I present in more details the inference method considered in Section 5.2 for the DD estimator, which is based on Ferman and Pinto (2019).

One of the most common inference methods used in DD applications is the cluster-robust variance estimator. These inference methods does not work well when there is only one treated group. The inference method proposed by Conley and Taber (2011) works well when there is only one treated group but does not allow for heteroskedasticity in the municipality × time aggregated model. The assumption that homoskedasticity can be a restrictive assumption. For example, if there is variation in the number of observations in each municipality × time cell, then the municipality × time DD aggregate model should be inherently heteroskedastic. These methods would tend to (under-) overreject the null hypothesis when the number of observations in the treated groups is (large) small relative to the number of observations in the control groups.

Ferman and Pinto’s (2019) model is similar to the inference method proposed Conley and Taber (2011), but allowing for heteroskedasticity. More specifically, allowing for heteroskedasticity that arises from the fact that different municipalities have different population sizes, and therefore municipality × time aggregates will have lower variance when a municipality has a larger population.

Assumptions would be satisfied when heteroskedasticity arises from variation in the number of observations per group. Under this assumption, the authors can rescale the pre-post difference in average residuals of the control groups using the estimated heteroskedasticity structure, so that they become informative about the distribution of the pre-post difference in average errors of the treated groups. By focusing on this linear combination of the errors, they circumvent the need to impose strong assumptions and specify a structure for the intragroup × time and serial correlations.

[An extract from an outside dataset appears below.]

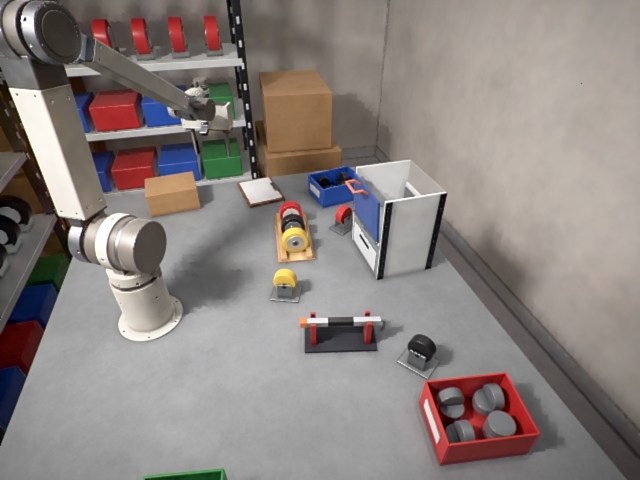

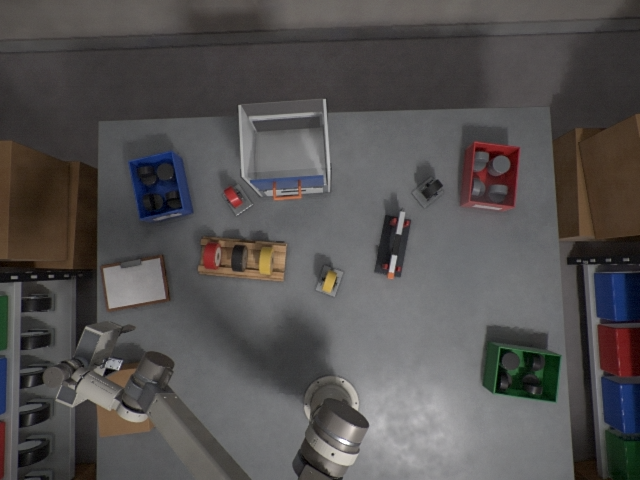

They show that a cluster residual bootstrap with this heteroskedasticity correction provides asymptotically valid hypothesis testing when the number of control groups goes to infinity, even when there is only one treated group. Their Monte Carlo (MC) simulations and simulations with real data sets suggest that their method provides reliable hypothesis testing when there are around 25 groups in total (1 treated and 24 controls). No heteroskedasticity- robust inference method in DD performs well with one treated group. Therefore, although 35 their method is not robust to any form of unknown heteroskedasticity, it provides an important improvement relative to existing methods.